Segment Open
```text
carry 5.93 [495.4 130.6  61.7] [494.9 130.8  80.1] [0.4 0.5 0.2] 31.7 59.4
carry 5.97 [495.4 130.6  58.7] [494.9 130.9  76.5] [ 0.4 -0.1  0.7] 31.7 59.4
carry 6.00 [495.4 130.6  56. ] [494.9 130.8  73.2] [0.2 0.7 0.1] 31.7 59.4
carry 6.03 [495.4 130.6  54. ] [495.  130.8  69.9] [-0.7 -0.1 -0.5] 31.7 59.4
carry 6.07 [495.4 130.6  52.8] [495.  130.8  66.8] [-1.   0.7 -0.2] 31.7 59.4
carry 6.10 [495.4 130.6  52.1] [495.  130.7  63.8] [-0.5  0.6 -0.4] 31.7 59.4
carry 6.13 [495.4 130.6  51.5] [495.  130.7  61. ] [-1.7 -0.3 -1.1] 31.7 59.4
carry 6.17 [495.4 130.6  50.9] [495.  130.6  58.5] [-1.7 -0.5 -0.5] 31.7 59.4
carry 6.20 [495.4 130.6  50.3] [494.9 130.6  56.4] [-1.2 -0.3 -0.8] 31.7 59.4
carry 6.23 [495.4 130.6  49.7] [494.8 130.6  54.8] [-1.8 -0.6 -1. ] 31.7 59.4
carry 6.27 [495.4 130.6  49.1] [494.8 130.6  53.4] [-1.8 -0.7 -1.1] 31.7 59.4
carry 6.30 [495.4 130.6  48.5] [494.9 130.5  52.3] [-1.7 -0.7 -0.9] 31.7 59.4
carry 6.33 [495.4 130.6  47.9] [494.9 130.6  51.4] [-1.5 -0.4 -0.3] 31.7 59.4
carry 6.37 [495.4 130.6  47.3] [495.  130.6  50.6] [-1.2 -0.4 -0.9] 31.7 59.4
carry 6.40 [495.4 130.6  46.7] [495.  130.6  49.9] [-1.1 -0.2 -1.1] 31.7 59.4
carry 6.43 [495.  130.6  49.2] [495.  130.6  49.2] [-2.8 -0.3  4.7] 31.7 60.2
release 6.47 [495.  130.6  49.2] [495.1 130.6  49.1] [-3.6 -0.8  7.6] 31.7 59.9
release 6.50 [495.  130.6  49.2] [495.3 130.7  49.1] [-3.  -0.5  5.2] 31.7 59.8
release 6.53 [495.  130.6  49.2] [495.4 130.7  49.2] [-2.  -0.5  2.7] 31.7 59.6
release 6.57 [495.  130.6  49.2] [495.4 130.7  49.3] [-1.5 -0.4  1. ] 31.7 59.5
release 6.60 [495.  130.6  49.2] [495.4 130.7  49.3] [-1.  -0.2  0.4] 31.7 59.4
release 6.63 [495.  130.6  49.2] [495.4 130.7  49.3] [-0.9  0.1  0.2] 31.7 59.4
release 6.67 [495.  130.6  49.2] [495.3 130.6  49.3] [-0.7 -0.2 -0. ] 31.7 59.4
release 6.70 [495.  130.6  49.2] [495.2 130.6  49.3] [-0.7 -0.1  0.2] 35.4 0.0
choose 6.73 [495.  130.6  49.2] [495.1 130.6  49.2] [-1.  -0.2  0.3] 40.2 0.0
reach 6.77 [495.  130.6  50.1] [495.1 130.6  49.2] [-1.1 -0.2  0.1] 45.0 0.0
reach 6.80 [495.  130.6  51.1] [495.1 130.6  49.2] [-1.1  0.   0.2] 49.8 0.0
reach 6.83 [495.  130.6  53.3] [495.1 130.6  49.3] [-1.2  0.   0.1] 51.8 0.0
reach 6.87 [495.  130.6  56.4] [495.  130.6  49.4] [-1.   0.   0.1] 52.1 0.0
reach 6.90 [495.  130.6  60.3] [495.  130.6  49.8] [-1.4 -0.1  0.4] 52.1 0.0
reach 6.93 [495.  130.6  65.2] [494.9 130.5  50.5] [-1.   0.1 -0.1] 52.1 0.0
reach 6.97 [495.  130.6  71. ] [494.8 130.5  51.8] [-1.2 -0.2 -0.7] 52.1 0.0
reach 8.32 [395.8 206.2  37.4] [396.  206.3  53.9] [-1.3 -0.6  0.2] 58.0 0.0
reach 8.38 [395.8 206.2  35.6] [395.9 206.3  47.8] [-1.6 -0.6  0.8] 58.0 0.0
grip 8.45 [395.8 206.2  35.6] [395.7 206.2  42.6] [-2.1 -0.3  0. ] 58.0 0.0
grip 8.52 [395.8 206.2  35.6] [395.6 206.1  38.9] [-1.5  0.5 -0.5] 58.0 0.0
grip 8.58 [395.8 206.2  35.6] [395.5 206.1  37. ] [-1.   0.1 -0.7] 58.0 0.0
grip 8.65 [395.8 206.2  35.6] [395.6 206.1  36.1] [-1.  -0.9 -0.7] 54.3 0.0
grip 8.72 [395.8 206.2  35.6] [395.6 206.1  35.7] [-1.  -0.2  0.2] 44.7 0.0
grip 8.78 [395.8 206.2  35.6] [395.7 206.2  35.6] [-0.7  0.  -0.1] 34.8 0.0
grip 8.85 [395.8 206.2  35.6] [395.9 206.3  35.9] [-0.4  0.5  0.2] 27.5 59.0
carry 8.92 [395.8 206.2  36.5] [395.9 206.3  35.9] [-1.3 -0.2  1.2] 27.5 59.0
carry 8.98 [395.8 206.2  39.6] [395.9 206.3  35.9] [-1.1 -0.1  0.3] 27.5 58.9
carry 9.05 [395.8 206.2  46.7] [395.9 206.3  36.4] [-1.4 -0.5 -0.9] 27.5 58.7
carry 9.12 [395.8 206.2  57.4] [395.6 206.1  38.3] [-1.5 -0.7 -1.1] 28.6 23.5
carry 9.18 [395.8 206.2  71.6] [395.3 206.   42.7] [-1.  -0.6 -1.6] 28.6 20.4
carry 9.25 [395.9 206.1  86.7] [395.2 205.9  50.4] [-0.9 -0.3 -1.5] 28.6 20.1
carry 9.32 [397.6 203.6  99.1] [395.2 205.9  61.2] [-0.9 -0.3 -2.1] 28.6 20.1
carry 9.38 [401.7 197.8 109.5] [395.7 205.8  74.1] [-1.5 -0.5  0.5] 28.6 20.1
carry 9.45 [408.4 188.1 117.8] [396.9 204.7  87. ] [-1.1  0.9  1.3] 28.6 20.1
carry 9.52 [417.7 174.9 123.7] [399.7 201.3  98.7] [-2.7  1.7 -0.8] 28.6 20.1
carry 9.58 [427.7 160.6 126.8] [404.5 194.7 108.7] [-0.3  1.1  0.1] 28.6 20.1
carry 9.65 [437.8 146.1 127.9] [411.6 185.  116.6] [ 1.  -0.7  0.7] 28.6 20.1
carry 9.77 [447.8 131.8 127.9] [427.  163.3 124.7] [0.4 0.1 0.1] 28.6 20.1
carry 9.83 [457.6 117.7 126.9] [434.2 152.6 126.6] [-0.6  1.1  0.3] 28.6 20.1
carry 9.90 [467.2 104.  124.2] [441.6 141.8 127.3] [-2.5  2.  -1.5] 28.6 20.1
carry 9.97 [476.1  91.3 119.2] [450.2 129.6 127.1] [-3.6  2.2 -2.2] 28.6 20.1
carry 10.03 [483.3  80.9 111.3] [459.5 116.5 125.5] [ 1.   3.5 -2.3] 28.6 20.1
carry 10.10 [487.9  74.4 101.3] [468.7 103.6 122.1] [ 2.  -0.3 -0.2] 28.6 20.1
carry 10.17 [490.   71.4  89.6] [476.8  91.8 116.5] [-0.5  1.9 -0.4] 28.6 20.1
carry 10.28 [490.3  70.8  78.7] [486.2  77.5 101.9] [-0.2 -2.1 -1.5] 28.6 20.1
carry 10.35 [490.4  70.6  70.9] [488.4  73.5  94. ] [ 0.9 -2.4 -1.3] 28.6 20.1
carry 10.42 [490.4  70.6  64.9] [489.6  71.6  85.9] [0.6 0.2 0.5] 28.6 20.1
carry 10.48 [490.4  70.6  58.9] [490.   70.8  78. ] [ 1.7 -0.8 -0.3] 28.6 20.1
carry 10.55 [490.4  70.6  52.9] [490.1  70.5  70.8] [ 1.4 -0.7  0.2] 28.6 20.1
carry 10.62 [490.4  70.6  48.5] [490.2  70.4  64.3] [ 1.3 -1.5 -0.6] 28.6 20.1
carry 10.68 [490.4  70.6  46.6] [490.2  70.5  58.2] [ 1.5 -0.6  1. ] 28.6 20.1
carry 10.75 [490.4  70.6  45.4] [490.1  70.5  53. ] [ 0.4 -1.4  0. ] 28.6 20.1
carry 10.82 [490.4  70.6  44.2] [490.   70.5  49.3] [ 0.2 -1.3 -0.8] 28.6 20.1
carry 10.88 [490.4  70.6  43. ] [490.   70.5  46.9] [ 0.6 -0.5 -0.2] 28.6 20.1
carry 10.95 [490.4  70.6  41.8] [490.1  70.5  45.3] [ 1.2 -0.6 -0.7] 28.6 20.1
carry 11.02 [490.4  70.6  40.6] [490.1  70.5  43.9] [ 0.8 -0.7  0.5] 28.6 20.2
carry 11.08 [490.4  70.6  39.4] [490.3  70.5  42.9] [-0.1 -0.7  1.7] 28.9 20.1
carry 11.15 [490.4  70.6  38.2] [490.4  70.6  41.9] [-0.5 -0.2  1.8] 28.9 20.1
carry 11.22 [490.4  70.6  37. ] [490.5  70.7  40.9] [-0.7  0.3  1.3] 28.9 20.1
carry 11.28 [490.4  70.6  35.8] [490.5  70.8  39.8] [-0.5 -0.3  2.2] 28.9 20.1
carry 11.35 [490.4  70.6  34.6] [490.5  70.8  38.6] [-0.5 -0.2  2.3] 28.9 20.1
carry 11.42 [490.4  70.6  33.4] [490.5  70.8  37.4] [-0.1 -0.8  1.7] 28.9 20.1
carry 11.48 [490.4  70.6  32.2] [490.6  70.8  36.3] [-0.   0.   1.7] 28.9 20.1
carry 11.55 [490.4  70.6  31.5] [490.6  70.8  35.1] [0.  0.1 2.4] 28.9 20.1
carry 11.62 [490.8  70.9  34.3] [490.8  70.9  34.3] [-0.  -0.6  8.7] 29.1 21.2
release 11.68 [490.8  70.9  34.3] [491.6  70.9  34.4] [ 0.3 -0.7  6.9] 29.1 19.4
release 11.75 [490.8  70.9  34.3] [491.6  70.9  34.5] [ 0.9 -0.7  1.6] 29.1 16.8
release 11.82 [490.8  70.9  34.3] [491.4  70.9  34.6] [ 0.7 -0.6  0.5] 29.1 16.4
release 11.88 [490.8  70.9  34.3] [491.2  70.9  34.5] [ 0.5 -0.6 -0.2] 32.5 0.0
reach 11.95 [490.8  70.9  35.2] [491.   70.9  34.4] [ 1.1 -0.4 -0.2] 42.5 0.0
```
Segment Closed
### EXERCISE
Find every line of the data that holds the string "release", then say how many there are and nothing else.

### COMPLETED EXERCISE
12